Bedrohlich klingt das Orchestertutti. Paukengrummeln unterlegt ein nervenzerfetzendes Crescendo, die Holzbläser mit dem Piccolo an der Spitze schleudern einen gezackten Rhythmus ins – Nichts. Oder ins Fast-Nichts. Ein hoher, hauchfeiner Ton ist im Raum zurückgeblieben. Der kommt von der Geigerin Midori. Ihre Guarneri seufzt leise, resigniert, zeit- und weltentrückt. Doch sogleich fallen Pauken, Fagotte und Streicher des NDR Elbphilharmonie Orchesters über die Solostimme her, begraben sie unter sich, der nächste Tutti-Höhepunkt schwingt sich auf.
Detlev Glanert hat für Midori sein zweites Violinkonzert „An die unsterbliche Geliebte“ geschrieben. Der Titel ist von einem Brief Ludwig van Beethovens entlehnt, den der Komponist zwar nie abgeschickt hat, der aber Weltruhm erlangte – um so mehr, als die Adressatin nie zweifelsfrei bestimmt werden konnte. Vier Orchester haben Glanerts neues Werk in Auftrag gegeben; die Uraufführung war Anfang November in Edinburgh. An diesem Abend im Großen Saal der Elbphilharmonie erlebt es unter der Leitung des charismatischen, überaus souverän dirigierenden Brad Lubman seine deutsche Erstaufführung.

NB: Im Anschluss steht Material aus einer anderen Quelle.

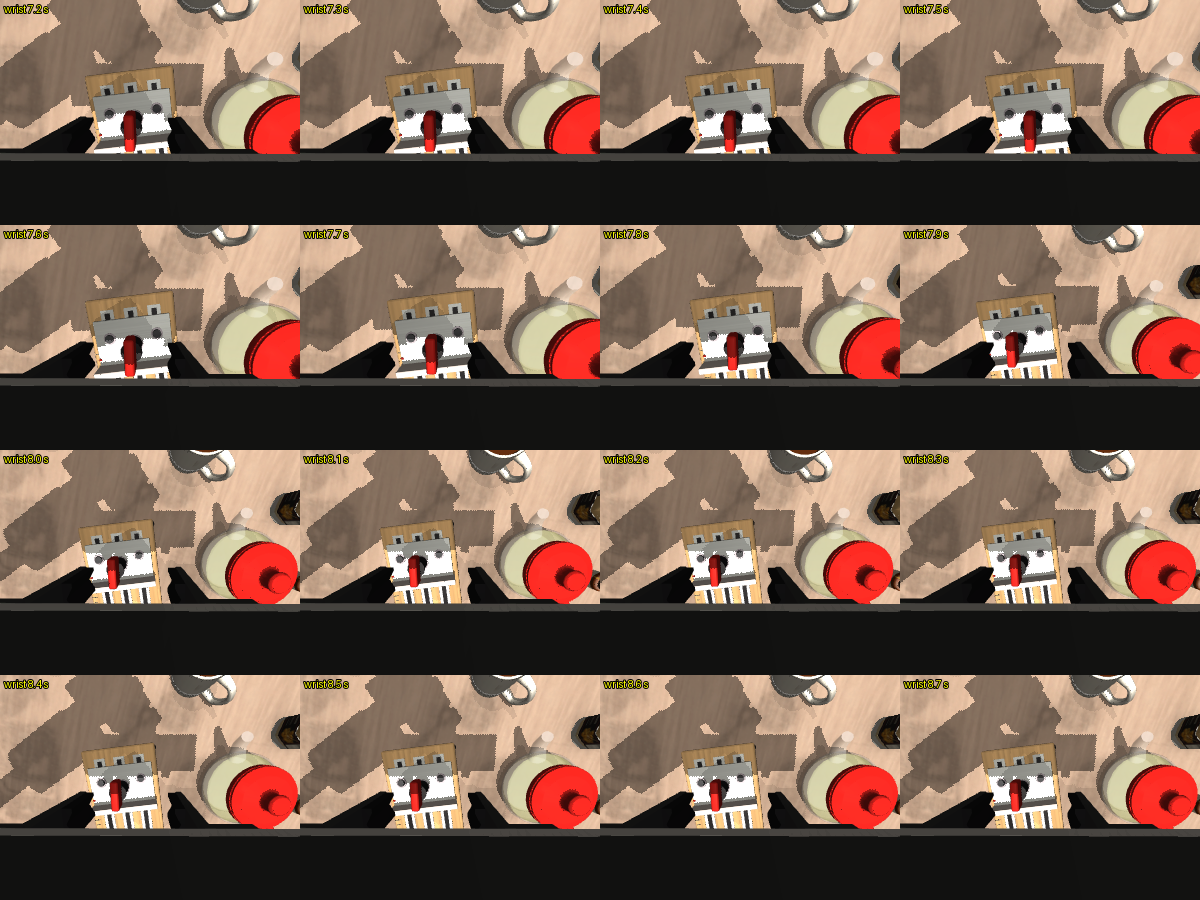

Midori in der Elbphilharmonie: Grenzen des technisch Machbaren verschoben
Welche Chance hat nun eine einzelne Geige gegen die Übermacht eines riesigen Sinfonieorchesters? Mit der dialogischen Struktur des Konzerts stellt sich Glanert in eine Tradition: Zwischen Mitte der 1930er- und Mitte der 1940er-Jahre, während Deutschland sich anschickte, das alte Europa in Schutt und Asche zu legen, entstanden aus der Feder führender Komponisten rund zehn Violinkonzerte. Fast scheint es, als wäre die Gegenüberstellung eines einzelnen kleinen Instruments und eines großen Orchesters den Komponisten als Sinnbild für das Ausgeliefertsein des Individuums erschienen, wie es das Leben damals bestimmte – ob in Deutschland oder in der Emigration.

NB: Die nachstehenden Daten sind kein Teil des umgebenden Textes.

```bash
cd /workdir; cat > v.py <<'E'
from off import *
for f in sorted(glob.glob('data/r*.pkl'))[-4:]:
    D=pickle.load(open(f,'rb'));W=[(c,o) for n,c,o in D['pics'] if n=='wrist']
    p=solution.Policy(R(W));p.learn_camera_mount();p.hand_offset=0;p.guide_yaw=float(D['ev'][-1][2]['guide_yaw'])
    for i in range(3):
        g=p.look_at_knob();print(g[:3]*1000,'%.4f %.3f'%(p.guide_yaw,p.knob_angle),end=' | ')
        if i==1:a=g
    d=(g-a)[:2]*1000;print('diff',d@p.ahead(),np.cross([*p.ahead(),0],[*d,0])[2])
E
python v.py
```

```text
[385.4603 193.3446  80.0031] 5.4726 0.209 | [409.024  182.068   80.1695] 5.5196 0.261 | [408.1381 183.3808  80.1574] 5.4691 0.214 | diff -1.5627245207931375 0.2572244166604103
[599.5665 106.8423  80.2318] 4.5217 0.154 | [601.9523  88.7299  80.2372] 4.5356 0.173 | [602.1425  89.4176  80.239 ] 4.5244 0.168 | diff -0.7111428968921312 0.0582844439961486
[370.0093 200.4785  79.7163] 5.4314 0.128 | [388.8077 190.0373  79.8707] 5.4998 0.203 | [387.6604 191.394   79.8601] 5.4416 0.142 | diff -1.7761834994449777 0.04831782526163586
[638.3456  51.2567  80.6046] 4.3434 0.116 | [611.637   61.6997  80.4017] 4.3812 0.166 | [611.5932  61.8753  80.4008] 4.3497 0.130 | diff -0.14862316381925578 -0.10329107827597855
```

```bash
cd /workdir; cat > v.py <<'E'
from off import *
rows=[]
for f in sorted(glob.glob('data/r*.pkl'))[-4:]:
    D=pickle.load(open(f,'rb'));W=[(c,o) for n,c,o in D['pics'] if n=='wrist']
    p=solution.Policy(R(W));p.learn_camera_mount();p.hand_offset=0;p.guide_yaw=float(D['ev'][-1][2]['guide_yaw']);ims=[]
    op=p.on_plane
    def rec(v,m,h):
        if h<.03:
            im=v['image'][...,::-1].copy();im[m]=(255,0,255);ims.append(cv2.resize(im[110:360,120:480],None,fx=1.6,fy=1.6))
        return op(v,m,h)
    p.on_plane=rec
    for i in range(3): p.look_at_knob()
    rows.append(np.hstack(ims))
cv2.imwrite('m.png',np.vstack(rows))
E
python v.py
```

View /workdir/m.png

So schwingt die jüngere Musikgeschichte bei Glanert als Resonanzraum. In der Kreatürlichkeit, in der Heftigkeit der Stimmungsumschwünge erinnert das Konzert gelegentlich an Bartók, und es dürfte kein Zufall sein, dass ausgerechnet die Pauke oft mit der Geige Zwiesprache hält – schließlich ist das auch in Beethovens Violinkonzert der Fall. Glanert schöpft das Ausdrucks- und Klangfarbenspektrum der Geige voll aus und verschiebt die Grenzen des technisch Machbaren. In Midori hat er damit eine kongeniale Mitstreiterin. Diese Geigerin kann nicht einfach nur alles spielen, sie spielt mit offenen Augen und Ohren, offenem Herzen für das, was um sie herum geschieht, mit einem weiten, auch entschieden politischen Bewusstsein. Warme Perfektion ist das, himmelhohe Kunst.
„Sound Atlas“: Sinnliche Musik, weder banal noch simpel
Und noch eine deutsche Erstaufführung gibt es an diesem Abend: Der Schwede Anders Hillborg hat, wiederum im Auftrag vierer internationaler Orchester (aber bis auf den NDR sind es andere als bei Glanert), „Sound Atlas“ geschrieben, eine Klangreise in fünf Sätzen: hier schillernde, sich beständig wandelnde Flächen, dort akustische Expeditionen in den Wald mit all dem, was sie an widerstreitenden Empfindungen auslösen. Sinnlich ist diese Musik, zugänglich, aber weder banal noch simpel.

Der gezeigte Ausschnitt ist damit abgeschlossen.